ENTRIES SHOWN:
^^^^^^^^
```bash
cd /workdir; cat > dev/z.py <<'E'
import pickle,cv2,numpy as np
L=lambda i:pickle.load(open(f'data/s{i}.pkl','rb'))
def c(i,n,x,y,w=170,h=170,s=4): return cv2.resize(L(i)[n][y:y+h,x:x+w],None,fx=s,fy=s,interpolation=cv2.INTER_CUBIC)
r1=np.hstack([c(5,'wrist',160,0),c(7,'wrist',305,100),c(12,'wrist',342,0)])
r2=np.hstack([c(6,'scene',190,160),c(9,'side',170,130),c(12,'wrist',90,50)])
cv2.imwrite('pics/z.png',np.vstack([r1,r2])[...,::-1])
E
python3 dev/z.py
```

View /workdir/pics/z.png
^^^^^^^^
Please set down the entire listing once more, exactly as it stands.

```bash
cd /workdir; cat > dev/z.py <<'E'
import pickle,cv2,numpy as np
L=lambda i:pickle.load(open(f'data/s{i}.pkl','rb'))
def c(i,n,x,y,w=170,h=170,s=4): return cv2.resize(L(i)[n][y:y+h,x:x+w],None,fx=s,fy=s,interpolation=cv2.INTER_CUBIC)
r1=np.hstack([c(5,'wrist',160,0),c(7,'wrist',305,100),c(12,'wrist',342,0)])
r2=np.hstack([c(6,'scene',190,160),c(9,'side',170,130),c(12,'wrist',90,50)])
cv2.imwrite('pics/z.png',np.vstack([r1,r2])[...,::-1])
E
python3 dev/z.py
```

View /workdir/pics/z.png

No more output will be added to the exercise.